Technology: Leveraging technology to reduce manual processes such as delivery and product sampling is needed in an e-commerce business. Currently, customers are forced to WhatsApp, make calls just to get the right specifications of products, something that can easily be accessed from a website or mobile app. The majority of these manual processes can be automated to make it easier for one to place an order and track it until it is delivered. Make it simple stupid to a point where a majority of your customers can perform a transaction without making a call.

 

Fintech: Leveraging available fintech solutions to make payments easier for customers. We have a culture in Kenya of paying for what we can see and that meets our specifications. Escrow solutions can be used to make it easier for buyers and sellers to complete such transactions. The seller is sure they will receive their money upon delivery and the buyer will receive their goods or services. This can be a great solution for SMEs that are still building confidence in the market. Solutions to make payment easier should be implemented to avoid a lot of the transaction costs consumers incur currently making payments to mobile wallets or transferring across multiple platforms.

 

Logistics Infrastructure: The majority of the well-established e-commerce platforms such as e-bay, amazon etc. depend on the postal systems in their countries for delivery. These are more established and effective postal systems that ensure the customer orders are delivered faster compared to the Kenya postal system that is still inefficient and managed by corrupt agents. Private businesses such as Sendy, Copia etc. have seen the opportunity and are trying to address this issue though slightly more expensive compared to if we were using the postal system.

 

COVID-19 has boosted online shopping due to lockdown restrictions and the desire to avoid contact and receive goods at home. The number of online shoppers has increased significantly with more demand for food delivery.
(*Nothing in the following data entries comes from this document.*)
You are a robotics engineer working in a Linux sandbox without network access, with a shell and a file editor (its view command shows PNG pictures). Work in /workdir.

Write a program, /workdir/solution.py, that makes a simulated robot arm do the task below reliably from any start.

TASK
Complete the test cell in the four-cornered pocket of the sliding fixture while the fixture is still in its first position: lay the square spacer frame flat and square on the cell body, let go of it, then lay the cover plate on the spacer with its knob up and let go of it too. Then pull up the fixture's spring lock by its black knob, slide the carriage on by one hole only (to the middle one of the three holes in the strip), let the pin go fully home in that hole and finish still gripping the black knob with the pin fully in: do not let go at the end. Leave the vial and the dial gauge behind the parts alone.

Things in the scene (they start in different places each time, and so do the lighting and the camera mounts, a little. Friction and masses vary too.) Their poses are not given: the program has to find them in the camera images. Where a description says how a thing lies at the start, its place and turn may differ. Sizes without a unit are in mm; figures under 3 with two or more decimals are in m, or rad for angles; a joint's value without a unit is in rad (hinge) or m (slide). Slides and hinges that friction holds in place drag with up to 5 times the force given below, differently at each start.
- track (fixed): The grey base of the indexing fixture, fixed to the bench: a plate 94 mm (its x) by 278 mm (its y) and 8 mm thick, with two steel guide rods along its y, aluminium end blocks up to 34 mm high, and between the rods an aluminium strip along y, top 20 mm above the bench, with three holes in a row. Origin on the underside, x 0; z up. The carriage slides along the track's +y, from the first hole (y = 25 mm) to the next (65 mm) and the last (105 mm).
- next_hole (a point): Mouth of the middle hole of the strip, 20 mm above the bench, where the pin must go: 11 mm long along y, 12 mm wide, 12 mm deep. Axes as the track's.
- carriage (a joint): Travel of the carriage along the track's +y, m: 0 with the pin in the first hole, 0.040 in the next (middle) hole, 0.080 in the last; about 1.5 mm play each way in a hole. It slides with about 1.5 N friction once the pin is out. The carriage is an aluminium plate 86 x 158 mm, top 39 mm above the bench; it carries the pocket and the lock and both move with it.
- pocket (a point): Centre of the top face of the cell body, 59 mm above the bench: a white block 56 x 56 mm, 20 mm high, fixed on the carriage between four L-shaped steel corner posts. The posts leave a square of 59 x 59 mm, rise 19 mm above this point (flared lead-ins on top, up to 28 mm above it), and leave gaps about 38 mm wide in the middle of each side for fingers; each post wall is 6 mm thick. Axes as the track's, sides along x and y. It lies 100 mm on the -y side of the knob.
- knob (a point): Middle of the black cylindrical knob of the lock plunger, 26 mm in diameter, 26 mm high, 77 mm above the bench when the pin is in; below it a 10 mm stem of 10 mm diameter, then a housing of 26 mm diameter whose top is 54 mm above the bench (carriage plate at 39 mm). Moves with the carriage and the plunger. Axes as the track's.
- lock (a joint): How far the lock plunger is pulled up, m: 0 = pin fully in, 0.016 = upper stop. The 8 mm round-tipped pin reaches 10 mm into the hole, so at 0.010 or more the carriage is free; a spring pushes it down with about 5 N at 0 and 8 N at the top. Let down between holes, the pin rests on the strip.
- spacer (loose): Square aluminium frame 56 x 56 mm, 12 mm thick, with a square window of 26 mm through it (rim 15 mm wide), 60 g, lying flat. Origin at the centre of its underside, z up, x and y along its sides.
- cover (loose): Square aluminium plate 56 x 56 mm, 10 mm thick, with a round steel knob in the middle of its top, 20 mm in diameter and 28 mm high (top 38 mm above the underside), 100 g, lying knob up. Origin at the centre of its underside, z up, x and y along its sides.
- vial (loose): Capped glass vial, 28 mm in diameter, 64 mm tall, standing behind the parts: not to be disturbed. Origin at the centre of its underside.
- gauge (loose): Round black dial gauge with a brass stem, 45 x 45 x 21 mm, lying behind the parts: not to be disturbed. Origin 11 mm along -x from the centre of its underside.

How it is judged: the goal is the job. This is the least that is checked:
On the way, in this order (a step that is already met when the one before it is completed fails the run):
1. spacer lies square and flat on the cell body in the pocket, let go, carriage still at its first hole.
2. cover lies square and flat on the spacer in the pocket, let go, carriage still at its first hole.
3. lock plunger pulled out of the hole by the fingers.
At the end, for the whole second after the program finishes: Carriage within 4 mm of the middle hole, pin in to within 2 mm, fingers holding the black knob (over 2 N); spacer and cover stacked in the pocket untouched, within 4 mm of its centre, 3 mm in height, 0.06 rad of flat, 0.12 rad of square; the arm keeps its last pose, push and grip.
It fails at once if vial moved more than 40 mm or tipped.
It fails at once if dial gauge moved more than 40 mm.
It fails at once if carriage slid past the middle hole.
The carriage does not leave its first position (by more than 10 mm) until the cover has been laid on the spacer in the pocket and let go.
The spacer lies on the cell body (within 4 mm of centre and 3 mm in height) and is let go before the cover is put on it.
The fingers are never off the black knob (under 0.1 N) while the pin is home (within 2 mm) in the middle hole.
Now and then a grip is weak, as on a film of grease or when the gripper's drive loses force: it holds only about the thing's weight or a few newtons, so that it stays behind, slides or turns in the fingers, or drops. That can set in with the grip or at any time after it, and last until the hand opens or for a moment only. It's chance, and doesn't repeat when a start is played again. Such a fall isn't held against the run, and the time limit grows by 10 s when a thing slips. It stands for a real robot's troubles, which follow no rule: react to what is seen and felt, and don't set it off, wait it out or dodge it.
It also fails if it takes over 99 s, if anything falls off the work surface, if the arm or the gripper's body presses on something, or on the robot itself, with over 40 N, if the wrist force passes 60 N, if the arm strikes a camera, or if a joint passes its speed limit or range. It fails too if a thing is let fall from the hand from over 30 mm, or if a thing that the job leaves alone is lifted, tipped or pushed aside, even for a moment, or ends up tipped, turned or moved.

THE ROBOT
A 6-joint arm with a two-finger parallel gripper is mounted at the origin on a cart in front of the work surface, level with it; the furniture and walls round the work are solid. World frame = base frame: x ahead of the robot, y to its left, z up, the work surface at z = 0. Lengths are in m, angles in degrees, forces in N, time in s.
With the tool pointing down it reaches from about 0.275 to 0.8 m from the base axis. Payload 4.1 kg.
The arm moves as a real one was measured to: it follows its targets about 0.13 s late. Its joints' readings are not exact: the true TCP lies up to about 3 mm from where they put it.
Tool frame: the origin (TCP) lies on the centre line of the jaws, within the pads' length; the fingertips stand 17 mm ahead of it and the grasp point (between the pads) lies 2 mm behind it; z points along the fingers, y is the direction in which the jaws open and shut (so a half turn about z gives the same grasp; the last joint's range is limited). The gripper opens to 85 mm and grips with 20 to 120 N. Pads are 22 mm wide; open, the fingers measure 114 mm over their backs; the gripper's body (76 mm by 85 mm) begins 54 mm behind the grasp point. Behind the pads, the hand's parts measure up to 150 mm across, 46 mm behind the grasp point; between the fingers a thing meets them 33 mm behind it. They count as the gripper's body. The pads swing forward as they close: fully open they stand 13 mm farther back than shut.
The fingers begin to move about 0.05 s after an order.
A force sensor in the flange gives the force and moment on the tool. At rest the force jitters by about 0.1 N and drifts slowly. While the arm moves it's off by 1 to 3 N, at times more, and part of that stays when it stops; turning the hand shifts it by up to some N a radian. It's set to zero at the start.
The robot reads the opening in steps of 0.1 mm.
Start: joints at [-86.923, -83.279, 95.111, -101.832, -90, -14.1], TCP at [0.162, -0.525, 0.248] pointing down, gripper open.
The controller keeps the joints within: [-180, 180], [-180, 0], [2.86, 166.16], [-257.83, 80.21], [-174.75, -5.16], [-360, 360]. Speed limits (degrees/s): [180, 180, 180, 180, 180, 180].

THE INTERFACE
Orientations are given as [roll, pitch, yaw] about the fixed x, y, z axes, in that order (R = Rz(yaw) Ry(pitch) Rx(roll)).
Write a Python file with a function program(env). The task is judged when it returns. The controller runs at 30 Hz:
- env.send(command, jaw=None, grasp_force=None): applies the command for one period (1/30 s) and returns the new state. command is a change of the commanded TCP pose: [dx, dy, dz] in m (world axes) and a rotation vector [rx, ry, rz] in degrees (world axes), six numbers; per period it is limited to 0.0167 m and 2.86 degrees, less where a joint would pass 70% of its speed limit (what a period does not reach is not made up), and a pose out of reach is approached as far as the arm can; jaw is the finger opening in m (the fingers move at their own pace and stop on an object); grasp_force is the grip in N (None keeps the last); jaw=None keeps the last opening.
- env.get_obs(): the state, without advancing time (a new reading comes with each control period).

As customers continue to move away from traditional physical channels, both the frequency with which they search and buy online increases. Customers are starting to appreciate the power of e-commerce and we need to address the structural challenges to ensure we support the industry. E-commerce will enable SMEs to lower costs, stay competitive and at the same time, go global by harnessing the power of the Internet and scale.